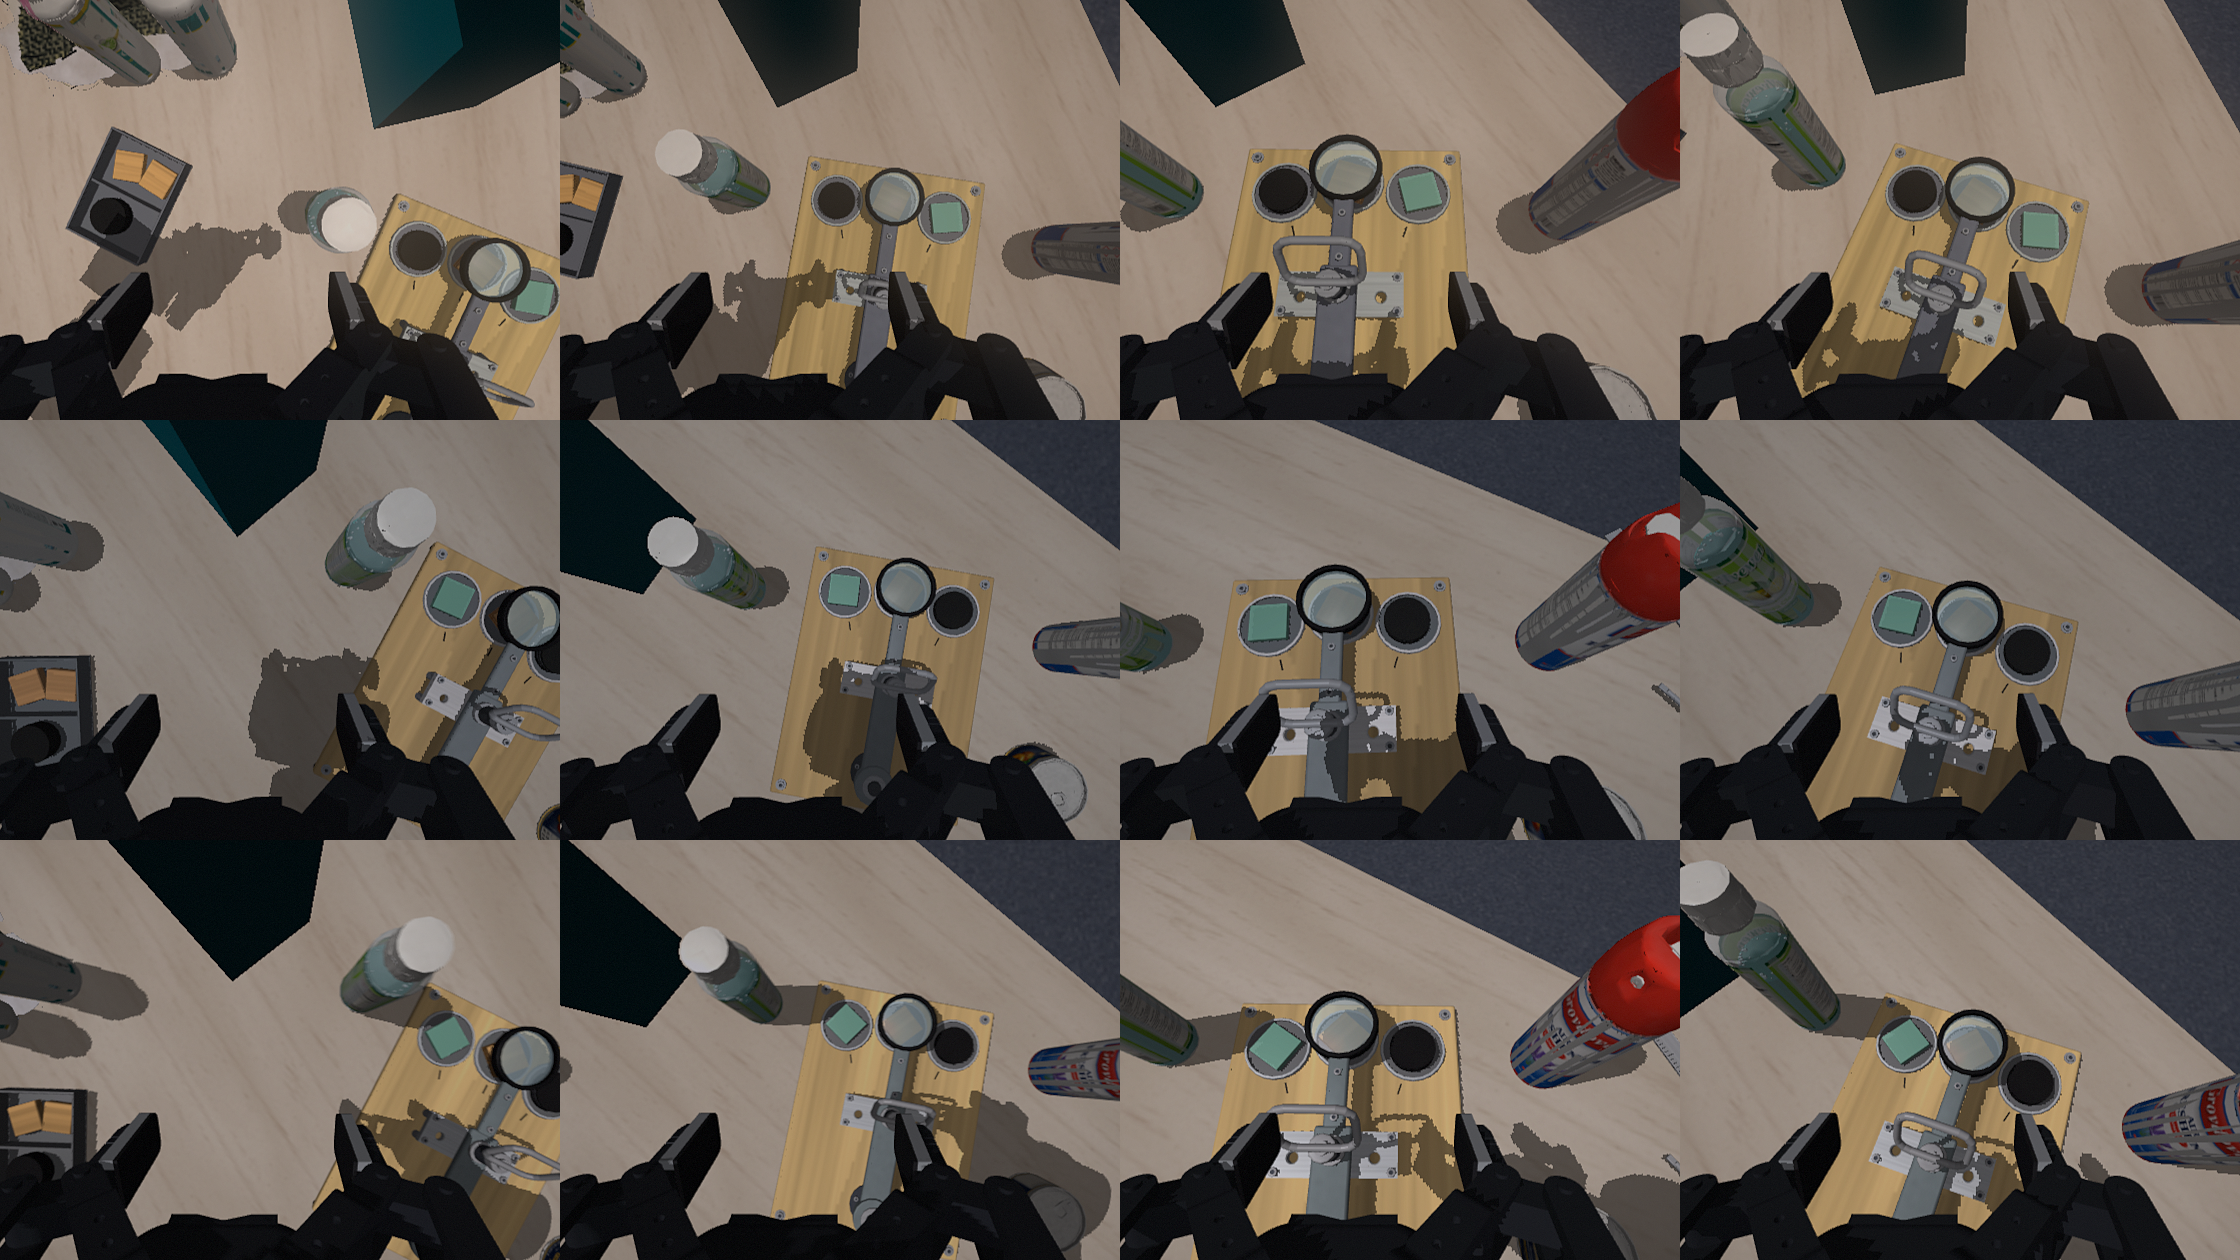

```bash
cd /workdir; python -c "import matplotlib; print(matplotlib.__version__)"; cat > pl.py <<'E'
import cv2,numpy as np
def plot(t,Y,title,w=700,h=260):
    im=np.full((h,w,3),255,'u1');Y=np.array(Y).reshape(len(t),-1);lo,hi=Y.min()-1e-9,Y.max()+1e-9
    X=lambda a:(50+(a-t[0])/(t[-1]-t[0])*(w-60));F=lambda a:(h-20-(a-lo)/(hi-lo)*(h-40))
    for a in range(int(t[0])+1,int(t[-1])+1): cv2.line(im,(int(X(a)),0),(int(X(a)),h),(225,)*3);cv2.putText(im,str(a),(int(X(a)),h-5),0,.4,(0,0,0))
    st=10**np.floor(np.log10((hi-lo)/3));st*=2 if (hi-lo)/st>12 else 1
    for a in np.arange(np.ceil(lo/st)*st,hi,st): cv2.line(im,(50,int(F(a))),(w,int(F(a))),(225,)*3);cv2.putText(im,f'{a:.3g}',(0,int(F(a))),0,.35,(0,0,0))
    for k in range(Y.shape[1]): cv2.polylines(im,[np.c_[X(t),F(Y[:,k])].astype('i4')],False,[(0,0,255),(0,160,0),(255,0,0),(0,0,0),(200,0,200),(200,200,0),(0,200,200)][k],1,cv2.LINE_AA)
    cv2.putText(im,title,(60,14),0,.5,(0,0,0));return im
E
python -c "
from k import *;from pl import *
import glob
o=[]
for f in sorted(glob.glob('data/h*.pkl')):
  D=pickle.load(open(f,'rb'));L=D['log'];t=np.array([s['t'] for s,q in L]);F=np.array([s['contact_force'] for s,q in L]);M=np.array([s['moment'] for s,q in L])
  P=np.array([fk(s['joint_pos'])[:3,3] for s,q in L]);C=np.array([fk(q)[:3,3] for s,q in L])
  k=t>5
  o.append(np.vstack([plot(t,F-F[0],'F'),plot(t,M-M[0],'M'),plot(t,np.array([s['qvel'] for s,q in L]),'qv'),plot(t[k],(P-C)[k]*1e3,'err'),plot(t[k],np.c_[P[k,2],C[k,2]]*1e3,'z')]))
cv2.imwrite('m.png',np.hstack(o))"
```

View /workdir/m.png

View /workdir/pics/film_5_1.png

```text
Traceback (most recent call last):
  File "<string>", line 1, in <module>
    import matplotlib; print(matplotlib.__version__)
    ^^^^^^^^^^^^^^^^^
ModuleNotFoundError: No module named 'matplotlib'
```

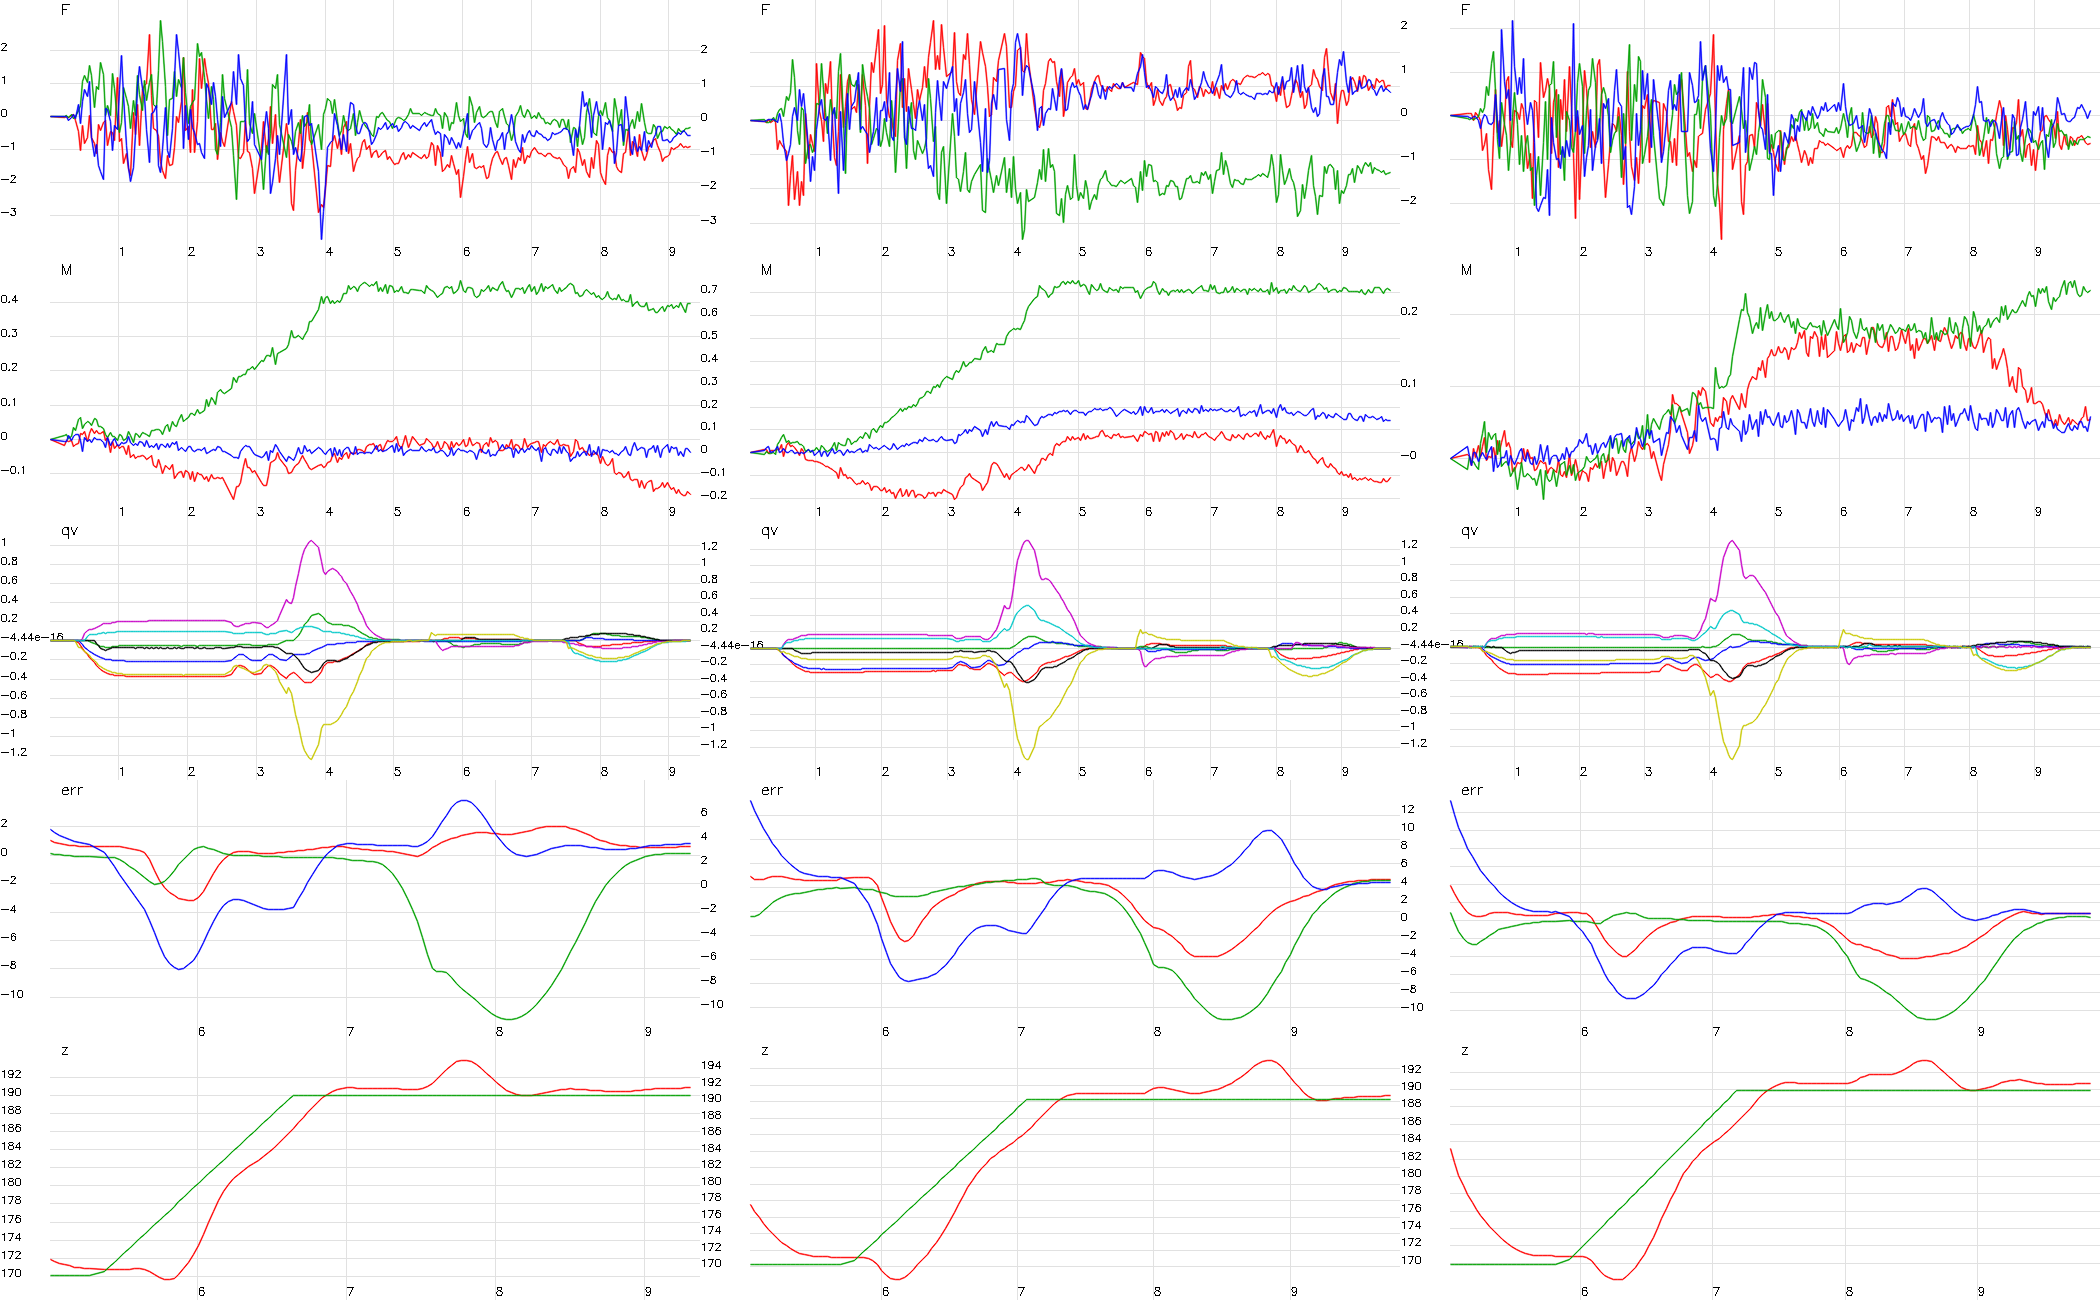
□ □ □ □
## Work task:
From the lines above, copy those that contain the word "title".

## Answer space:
def plot(t,Y,title,w=700,h=260):
    cv2.putText(im,title,(60,14),0,.5,(0,0,0));return im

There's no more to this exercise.